Frequently Asked Questions About Planning a Glamis Weekend with ATV Rentals
How Far in Advance Should I Book ATV Rentals at Glamis?
For non-holiday weekends during the main riding season, booking two to three weeks in advance is generally sufficient. For major holiday weekends, book as early as possible, ideally six to eight weeks out. A 25 percent deposit secures your reservation. The balance is collected at pickup along with the security deposit hold on your credit card.
Can I Book ATV Rentals Without Prior Riding Experience?
Yes. The 250cc quads at Glamis Dunes Rentals are specifically suited to riders with no prior experience. The clutchless shifting system eliminates the most common source of frustration for beginners, and the full safety briefing at pickup covers everything you need to know before your first ride. First-time riders are actively welcomed and well-supported by the team at Vendor Row.
What Is the Minimum Age for ATV Rentals at Glamis?
Riders must be 21 years of age or older and present a valid government-issued identification at pickup. This requirement applies to the operator of the rental vehicle. Youth helmets are available for purchase for younger passengers where applicable under the terms of the rental agreement.

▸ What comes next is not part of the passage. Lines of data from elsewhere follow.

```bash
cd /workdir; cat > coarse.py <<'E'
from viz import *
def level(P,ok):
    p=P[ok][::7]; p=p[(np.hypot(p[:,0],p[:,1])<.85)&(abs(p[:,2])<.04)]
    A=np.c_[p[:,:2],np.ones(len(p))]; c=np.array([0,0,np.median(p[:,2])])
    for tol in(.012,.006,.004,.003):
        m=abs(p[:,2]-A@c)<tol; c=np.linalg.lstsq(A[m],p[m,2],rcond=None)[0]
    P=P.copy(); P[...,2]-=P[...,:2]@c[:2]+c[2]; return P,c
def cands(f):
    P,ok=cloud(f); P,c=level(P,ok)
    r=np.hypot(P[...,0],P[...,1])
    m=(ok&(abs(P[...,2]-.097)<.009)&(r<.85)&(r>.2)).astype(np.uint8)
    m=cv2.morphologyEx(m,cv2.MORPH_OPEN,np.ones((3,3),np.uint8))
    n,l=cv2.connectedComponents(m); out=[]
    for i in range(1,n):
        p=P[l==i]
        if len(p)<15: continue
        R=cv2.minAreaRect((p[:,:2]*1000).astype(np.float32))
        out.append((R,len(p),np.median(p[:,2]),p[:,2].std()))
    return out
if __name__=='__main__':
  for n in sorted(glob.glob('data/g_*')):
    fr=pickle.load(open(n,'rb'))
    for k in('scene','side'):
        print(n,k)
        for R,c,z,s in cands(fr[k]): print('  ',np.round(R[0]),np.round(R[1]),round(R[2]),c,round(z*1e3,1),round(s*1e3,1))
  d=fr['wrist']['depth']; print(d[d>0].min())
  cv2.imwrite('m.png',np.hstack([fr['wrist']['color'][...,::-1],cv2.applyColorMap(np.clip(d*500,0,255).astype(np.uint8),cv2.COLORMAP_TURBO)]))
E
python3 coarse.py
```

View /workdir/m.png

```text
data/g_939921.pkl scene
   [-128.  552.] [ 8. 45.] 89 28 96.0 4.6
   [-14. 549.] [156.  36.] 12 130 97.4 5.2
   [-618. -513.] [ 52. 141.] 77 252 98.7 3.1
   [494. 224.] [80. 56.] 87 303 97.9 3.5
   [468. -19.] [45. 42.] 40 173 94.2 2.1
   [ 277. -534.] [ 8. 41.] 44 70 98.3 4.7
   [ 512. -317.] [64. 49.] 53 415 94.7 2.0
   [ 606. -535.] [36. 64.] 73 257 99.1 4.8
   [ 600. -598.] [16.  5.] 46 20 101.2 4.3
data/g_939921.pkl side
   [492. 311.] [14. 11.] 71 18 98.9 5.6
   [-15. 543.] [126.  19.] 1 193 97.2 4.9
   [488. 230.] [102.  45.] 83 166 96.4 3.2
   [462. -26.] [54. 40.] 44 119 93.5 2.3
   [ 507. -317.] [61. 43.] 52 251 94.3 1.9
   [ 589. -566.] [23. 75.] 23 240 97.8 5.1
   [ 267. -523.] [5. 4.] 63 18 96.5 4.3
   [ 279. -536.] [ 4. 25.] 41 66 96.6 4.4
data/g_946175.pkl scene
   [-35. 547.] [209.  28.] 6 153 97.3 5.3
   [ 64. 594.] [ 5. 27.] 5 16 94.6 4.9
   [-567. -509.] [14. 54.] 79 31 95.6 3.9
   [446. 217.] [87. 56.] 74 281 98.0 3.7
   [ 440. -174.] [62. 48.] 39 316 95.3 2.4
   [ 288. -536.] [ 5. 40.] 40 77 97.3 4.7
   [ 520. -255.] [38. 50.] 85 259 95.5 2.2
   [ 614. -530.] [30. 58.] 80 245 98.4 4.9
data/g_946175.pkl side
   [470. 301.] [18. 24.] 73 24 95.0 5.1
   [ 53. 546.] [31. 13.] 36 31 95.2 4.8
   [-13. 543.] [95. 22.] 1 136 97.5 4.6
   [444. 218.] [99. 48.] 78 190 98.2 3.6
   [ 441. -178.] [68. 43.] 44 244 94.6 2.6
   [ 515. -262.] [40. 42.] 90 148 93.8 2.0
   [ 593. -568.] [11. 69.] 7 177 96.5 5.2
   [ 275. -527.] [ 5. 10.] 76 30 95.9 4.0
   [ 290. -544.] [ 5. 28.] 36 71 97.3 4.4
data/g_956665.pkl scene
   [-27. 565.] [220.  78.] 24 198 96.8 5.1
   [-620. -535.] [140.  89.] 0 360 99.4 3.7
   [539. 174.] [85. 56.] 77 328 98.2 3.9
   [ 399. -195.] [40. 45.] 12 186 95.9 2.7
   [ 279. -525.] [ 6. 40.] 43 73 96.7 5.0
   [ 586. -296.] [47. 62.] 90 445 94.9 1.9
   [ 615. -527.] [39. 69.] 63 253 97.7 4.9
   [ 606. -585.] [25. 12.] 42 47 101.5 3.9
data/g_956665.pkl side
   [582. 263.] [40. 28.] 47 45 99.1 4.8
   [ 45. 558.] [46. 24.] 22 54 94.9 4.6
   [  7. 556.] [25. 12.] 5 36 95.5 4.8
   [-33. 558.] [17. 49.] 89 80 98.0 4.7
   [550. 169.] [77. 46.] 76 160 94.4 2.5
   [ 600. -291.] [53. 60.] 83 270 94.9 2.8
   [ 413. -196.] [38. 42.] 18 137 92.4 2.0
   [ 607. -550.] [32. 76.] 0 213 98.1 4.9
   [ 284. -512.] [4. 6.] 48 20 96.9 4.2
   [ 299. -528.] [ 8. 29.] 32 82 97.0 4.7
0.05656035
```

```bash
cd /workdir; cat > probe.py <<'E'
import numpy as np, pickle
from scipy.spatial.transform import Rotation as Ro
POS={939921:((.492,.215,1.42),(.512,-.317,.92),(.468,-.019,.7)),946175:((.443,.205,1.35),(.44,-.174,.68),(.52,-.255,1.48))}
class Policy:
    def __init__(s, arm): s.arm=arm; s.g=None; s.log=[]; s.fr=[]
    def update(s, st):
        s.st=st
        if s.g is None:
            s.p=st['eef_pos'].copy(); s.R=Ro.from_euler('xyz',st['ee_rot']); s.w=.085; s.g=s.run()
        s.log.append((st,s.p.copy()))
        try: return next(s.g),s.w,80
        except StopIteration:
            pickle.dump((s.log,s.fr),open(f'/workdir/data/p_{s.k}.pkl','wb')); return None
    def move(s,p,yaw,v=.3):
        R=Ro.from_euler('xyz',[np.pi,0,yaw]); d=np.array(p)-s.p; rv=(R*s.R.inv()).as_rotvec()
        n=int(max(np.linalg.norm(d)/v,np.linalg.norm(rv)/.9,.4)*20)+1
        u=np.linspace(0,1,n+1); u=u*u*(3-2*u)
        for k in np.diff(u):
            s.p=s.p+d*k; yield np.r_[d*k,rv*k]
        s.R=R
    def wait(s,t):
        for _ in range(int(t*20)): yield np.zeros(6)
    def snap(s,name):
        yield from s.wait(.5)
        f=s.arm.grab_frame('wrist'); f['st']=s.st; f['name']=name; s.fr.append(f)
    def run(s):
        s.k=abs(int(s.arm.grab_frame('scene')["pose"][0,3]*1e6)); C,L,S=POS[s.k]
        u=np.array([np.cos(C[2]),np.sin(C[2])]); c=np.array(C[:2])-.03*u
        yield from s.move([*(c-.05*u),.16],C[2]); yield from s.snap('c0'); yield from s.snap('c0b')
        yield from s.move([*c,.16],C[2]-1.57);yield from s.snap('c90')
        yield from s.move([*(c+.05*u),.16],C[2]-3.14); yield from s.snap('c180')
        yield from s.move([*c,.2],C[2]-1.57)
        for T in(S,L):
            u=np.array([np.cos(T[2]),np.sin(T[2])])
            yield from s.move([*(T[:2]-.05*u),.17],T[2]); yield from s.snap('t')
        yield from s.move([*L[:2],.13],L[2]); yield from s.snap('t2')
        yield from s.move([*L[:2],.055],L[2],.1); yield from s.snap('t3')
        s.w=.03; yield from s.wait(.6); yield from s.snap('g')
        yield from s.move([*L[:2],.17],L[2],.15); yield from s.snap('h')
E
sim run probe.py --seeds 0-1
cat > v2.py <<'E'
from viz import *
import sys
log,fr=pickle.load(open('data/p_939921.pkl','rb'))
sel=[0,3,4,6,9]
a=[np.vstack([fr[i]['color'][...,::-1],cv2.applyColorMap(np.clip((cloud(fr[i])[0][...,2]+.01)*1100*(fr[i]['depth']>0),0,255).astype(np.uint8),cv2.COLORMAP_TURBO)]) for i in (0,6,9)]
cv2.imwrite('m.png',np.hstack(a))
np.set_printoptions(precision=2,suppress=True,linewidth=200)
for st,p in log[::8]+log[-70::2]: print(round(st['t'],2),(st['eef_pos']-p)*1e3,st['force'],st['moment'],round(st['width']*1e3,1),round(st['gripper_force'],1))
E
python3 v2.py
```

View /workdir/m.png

How Long Is a Full Day ATV Rental?
ATV rentals are priced at 269 dollars per day. The specific daily window is confirmed at booking and at pickup. The security deposit hold of 500 dollars is released within seven days of returning the vehicle in the same condition it was rented.
Do I Need to Bring My Own Helmet?
Helmets are provided with all ATV rentals through Glamis Dunes Rentals in adult sizes. Youth helmets are available for purchase. If you prefer to bring your own helmet, it must be Department of Transportation compliant. Verify that your helmet carries the Department of Transportation certification sticker and that it fits correctly before your trip.
What Should My Group Do If We Get Separated on the Dunes?
The best solution is to agree on a regroup point and time before your first ride session. The team at Vendor Row provides GPS coordinates and a landmark map at every ATV rentals pickup. Identify your regroup location on that map before you leave camp and make sure every member of your group has the coordinates saved. If separation happens, return to the regroup point at the agreed time rather than riding further while searching.
Ready to Book Your ATV Rentals at Glamis Sand Dunes
Glamis Dunes Rentals is located at Vendor Row, 5775 East Highway 78, Brawley, California 92227. ATV rentals are priced at 269 dollars per day for a 250cc Honda or Suzuki quad. The safety flag is pre-installed, the controls briefing is included, and the team is on-site to answer every question before your first ride.
Riders must be 21 years of age or older with valid government-issued identification. A 25 percent deposit secures your reservation.